Skin to skin is advised between new mother and baby as well as new father and baby. I don’t agree in womb rental either, but skin to skin with newborn is encouraged medically for the people who will be the child’s parents. It doesn’t mean she’s pretending she gave birth. This is what is considered correct and appropriate procedure within the context of surrogacy.

Skin to skin is advised between new fathers and babies for the benefit of the fathers, not for the baby.

The baby only benefits from skin to skin with its mother, no one else.

Helleofabore · 23/01/2026 10:26

I hate this rent a womb nonsense 😒 she and her family have reasons to do this and personally if I had the money I would do the same. The important thing is that baby is going to be loved and cared for and supported beyond words

What are the ethical reasons for exploiting a woman’s body for her reproductive ability, putting her at great risk of harm to produce a child, that through this process has just been commoditised and created and delivered on demand?

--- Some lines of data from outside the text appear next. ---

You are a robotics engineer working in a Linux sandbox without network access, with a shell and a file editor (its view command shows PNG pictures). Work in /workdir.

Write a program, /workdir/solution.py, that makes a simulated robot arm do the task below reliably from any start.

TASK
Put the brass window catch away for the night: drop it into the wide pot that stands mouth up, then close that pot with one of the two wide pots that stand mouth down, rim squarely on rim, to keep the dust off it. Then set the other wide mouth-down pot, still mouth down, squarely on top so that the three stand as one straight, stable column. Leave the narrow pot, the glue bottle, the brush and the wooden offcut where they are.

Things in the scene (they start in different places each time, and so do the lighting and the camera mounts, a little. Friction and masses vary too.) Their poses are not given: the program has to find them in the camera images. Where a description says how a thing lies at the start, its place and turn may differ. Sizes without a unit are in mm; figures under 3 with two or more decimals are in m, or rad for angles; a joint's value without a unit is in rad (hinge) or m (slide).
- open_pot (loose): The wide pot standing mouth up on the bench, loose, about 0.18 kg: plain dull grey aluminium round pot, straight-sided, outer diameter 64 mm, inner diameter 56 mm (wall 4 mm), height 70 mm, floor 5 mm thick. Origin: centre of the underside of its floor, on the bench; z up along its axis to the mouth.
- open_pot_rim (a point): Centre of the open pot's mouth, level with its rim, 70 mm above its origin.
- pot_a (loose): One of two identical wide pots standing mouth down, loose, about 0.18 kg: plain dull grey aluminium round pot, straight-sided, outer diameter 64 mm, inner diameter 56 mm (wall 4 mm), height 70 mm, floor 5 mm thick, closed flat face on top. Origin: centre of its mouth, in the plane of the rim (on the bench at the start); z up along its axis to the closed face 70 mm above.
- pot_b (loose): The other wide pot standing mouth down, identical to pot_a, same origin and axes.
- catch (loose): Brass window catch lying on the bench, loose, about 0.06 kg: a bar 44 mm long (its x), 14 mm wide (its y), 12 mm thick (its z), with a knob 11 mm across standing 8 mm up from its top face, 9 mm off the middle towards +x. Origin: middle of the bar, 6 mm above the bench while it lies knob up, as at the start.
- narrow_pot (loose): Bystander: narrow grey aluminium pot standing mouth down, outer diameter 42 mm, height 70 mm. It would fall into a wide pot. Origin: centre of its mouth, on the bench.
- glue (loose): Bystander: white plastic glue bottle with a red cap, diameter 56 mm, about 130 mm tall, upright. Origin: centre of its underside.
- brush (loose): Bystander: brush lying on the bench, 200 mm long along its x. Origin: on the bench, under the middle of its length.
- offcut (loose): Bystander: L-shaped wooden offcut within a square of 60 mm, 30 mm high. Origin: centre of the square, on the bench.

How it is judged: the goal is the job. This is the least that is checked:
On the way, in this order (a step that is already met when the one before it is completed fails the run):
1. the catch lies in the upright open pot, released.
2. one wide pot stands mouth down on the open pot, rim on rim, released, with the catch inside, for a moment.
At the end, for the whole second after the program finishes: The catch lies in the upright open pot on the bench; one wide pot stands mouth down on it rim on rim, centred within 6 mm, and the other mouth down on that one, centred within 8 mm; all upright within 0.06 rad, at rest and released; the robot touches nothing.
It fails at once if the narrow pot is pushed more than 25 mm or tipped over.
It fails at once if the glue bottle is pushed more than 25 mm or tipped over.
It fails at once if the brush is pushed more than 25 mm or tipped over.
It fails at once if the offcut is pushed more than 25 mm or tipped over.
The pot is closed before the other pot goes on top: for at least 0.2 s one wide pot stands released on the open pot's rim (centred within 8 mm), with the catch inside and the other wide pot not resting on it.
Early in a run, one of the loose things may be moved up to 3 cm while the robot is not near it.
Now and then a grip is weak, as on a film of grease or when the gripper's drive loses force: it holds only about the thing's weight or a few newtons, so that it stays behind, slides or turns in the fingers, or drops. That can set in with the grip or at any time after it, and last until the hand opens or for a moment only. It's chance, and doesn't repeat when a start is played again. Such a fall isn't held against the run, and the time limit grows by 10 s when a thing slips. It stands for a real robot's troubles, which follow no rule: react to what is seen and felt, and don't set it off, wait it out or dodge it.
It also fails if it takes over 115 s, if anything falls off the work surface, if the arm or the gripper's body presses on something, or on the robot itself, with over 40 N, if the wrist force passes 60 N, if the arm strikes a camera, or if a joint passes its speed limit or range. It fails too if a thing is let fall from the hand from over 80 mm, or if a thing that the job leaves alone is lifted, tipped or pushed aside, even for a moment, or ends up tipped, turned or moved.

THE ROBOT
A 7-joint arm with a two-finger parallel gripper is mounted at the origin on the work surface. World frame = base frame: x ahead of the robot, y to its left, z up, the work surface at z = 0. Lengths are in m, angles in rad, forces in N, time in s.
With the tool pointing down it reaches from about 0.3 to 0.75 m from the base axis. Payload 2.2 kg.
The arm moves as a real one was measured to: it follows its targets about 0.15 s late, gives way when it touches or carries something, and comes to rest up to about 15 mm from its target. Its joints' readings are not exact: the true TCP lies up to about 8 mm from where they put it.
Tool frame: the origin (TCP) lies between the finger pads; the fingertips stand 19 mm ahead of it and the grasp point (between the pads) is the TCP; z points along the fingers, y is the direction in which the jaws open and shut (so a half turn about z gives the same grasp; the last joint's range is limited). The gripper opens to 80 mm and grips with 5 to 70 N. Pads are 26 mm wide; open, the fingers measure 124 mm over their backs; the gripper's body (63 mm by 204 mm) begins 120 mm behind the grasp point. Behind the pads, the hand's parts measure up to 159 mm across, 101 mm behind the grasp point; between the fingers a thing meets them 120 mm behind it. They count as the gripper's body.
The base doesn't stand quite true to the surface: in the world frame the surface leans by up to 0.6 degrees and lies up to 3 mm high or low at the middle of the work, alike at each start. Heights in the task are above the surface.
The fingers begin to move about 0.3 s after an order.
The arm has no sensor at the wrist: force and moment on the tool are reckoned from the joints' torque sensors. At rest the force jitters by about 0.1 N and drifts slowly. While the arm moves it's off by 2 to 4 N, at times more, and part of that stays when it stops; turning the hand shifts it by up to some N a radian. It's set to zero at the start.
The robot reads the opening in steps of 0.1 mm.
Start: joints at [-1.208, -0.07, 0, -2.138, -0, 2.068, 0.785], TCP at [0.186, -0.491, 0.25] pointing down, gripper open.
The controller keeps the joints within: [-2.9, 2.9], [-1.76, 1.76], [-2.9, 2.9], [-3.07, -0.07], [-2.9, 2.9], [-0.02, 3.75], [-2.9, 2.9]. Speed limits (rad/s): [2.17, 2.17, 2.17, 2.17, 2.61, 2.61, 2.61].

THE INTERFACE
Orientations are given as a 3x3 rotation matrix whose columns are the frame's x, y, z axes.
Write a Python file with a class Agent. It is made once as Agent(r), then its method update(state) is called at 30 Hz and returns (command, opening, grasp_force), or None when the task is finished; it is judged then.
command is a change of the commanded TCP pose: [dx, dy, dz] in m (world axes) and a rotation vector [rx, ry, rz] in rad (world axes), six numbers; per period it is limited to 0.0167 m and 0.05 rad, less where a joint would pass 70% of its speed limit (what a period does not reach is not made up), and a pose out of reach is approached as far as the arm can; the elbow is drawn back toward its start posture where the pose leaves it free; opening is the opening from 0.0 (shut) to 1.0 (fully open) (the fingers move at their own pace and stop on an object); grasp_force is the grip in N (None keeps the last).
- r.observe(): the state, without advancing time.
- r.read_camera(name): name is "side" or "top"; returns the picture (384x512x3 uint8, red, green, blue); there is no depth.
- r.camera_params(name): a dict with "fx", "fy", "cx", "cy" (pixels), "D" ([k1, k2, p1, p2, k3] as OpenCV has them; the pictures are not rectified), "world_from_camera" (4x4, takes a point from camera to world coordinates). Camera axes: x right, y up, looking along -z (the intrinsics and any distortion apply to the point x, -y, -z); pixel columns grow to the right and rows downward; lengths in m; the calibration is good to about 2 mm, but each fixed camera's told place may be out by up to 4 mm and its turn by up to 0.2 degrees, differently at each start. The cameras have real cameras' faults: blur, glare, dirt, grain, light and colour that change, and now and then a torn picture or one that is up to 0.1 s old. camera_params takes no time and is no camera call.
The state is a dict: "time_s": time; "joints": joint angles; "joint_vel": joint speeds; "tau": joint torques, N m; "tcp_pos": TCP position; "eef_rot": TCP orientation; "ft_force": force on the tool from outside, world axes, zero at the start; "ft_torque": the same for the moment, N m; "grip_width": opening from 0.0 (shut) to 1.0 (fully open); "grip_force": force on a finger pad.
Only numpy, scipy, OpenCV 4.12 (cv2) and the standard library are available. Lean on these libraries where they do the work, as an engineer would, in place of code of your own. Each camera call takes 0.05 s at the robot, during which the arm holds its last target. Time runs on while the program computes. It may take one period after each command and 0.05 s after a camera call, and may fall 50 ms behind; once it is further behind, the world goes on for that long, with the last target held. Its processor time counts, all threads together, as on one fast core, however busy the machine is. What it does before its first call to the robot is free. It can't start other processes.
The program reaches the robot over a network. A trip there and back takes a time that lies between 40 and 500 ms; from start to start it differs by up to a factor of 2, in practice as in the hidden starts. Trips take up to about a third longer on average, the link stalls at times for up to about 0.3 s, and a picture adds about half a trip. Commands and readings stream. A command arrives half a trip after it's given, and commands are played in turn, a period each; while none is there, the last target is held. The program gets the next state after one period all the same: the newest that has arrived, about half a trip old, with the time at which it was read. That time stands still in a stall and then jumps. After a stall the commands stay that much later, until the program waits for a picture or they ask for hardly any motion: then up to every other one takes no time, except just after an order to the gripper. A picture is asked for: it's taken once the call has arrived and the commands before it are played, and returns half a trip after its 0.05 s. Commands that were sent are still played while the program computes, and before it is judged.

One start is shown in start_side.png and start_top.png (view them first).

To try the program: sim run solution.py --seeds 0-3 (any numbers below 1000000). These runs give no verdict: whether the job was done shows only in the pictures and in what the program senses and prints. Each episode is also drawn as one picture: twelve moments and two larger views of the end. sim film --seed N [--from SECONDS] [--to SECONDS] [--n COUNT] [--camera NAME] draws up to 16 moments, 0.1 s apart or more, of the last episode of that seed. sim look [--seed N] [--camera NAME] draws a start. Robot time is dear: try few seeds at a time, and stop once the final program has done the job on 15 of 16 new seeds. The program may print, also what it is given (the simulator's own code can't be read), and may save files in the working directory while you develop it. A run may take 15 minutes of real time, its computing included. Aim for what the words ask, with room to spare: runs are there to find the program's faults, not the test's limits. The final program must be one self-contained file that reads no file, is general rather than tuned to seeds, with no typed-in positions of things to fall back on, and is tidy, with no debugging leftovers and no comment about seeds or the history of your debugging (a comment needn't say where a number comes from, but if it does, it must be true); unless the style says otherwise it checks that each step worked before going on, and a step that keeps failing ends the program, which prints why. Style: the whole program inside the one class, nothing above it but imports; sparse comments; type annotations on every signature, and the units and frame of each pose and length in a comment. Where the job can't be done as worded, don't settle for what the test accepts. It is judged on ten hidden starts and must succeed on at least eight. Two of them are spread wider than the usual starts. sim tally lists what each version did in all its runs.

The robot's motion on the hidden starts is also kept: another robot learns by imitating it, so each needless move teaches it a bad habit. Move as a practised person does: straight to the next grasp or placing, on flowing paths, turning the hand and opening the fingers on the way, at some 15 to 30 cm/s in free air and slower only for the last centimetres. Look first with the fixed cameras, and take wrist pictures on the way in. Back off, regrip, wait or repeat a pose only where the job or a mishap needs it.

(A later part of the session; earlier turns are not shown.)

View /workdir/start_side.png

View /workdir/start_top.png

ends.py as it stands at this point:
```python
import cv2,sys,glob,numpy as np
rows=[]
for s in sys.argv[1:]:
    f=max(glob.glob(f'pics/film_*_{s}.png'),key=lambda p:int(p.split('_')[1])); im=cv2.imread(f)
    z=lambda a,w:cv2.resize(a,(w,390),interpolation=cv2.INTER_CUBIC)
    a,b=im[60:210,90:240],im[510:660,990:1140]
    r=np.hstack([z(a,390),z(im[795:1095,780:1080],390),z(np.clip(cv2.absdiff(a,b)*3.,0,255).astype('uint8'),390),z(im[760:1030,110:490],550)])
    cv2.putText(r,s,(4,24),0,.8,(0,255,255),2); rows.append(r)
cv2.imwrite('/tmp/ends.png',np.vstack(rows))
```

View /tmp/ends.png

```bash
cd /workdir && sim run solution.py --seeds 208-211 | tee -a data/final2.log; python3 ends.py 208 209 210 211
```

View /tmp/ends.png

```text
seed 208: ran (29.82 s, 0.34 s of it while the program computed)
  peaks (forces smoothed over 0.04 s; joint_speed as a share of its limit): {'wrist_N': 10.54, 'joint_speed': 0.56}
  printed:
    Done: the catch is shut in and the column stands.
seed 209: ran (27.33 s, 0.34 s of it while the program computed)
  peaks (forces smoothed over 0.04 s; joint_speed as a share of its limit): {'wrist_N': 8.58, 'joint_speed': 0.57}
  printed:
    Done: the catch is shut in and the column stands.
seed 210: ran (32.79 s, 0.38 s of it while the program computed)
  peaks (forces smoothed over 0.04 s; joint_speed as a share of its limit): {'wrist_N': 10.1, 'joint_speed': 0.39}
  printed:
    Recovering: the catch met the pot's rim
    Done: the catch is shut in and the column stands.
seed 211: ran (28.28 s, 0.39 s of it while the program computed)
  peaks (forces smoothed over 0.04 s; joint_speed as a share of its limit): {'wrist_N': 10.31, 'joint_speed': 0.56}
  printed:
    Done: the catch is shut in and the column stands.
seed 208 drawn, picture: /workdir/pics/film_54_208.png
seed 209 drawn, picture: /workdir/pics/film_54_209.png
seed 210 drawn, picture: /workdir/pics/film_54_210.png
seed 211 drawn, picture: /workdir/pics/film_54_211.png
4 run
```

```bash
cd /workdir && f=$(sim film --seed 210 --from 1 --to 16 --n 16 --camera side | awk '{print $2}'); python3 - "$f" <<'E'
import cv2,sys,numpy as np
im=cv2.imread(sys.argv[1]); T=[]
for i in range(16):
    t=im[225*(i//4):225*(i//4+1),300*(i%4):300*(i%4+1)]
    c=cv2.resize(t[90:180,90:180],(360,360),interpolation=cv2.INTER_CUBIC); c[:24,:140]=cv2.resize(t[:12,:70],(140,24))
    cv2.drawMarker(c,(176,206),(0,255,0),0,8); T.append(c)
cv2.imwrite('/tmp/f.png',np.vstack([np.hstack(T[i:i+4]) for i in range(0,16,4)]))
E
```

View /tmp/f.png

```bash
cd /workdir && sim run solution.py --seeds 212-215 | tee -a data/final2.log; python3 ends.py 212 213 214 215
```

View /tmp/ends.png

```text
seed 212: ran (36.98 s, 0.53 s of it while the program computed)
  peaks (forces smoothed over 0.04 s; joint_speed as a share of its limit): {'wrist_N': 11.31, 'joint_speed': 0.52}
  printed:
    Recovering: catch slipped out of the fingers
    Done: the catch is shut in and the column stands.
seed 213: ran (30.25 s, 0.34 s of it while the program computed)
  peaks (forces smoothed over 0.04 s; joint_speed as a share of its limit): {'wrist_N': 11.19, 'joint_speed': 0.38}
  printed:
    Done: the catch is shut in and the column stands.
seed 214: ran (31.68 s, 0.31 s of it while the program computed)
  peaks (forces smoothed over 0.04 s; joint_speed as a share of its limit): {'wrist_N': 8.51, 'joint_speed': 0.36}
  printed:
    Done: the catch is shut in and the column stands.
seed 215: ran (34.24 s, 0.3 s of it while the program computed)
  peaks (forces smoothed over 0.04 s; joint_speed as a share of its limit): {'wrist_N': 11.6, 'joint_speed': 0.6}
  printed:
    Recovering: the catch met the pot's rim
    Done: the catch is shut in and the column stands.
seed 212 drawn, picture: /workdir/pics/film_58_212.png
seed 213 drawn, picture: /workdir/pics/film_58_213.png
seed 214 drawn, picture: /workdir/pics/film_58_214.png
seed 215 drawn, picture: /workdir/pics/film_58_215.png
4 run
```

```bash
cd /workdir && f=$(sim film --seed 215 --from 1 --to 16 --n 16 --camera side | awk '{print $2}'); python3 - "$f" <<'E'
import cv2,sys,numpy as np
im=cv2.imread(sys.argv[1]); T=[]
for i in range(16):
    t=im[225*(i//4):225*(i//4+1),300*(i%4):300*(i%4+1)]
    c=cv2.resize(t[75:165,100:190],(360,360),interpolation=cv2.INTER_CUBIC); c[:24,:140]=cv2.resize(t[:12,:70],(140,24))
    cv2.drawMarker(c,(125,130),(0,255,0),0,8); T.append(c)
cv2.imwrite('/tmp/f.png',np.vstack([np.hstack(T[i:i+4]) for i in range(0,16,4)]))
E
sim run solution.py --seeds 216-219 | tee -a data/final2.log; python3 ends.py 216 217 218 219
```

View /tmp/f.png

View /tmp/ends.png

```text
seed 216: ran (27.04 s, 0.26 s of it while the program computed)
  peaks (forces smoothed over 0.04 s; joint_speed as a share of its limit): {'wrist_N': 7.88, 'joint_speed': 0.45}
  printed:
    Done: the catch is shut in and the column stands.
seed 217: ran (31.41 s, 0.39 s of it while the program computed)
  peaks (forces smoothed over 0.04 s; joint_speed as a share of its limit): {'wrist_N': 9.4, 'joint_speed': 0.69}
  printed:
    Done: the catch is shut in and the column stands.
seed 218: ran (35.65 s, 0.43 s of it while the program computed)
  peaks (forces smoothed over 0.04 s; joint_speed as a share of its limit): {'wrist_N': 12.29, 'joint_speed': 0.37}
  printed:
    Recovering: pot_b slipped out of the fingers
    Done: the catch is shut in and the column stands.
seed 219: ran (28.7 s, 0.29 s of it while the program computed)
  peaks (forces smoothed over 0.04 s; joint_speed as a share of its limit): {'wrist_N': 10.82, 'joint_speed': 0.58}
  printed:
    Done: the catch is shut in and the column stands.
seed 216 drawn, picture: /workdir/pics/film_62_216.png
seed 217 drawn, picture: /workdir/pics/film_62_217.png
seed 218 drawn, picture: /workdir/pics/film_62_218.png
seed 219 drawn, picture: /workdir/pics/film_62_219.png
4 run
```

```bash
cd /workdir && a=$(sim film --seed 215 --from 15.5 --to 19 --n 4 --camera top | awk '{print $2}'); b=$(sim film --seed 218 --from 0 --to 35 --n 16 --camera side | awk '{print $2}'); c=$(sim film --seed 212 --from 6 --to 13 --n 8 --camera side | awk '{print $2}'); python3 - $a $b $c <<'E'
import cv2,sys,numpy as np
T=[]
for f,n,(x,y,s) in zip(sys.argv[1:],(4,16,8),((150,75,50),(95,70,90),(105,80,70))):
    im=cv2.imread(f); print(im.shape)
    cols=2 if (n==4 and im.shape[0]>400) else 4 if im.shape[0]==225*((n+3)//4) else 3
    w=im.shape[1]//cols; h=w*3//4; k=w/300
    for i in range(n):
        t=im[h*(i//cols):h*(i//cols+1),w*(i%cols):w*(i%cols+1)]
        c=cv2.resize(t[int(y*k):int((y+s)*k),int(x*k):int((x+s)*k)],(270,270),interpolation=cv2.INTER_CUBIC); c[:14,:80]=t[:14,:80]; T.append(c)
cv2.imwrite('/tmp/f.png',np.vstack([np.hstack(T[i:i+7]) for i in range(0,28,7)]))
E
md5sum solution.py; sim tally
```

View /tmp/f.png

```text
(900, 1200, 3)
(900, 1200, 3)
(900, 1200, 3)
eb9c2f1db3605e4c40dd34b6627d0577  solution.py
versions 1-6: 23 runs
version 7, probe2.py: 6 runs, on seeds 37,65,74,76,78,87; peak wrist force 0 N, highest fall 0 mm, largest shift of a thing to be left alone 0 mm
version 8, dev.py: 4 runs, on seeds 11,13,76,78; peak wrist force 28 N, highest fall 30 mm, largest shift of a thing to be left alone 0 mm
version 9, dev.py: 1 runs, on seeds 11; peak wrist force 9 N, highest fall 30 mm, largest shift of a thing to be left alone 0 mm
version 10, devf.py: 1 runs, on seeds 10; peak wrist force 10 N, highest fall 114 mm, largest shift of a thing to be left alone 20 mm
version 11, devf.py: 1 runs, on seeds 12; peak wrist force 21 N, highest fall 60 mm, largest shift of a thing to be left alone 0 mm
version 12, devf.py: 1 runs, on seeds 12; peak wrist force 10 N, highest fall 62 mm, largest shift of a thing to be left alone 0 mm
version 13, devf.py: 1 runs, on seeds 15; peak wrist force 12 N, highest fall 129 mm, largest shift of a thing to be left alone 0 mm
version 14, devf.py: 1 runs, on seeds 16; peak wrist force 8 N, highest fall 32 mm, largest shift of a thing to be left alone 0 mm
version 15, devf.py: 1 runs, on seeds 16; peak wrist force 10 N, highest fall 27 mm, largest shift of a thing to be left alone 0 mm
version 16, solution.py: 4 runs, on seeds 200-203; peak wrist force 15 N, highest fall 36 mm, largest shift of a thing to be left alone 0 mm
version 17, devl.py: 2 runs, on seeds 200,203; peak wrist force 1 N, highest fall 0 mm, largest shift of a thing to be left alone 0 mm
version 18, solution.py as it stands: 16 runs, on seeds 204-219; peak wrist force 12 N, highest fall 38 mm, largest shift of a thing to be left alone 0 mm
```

seveneight · 23/01/2026 13:01

Soontobe60 · 23/01/2026 06:02

It’s admirable how you’re trying to justify this by talking about skin to skin as if any old person will do. A baby has spent 9 months growing inside its mother’s uterus. It literally exists directly because of the mother. Its umbilical cord is completely intertwined with its mother’s body. It hears its mother’s voice, its father’s voice. Its heart beats in rhythm with its mother’s heartbeat. Then, through the process of birth, it’s detached from the only thing it’s known - its mother. The whole process of skin to skin is meant to lessen the trauma of this detachment, make it more gentle, reduce the stress the baby feels. It feels the same heartbeat but externally now. It hears the same voice it has been hearing for 9 months. The same smell, the same warmth. It’s not done so that the baby can begin to bond with its mother’s - that bonding started the moment the pregnancy started.
What happens during and after giving birth in surrogacy situations is pretty horrific - we wouldn’t allow a new born puppy to be treated like that. In cases when, for instance, a lamb has been born and its mother dies, oftentimes the mother’s skin is removed and placed on another sheep in order to try to get the orphan lamb to bond with that other sheep - often this fails and the newborn lamb does.
The active procurement of another woman to produce a baby for someone else is the ultimate act of selfish barbarism and should be banned in all cases.

I think you may have the lamb story the wrong way round. A dead lamb's skin is put on a live lamb so that the dead lamb's mother will accept it and adopt it.

RosePetalsRose · 23/01/2026 13:09

I hate surrogacy with a passion. It is selfish and does not put the babies needs first.
it should be banned.
You never see a rich woman being a surrogate for a poor woman.

All these celebs that just buy their babies so they dont have put on weight/ go through the pain and risks of childbirth. It’s disgusting.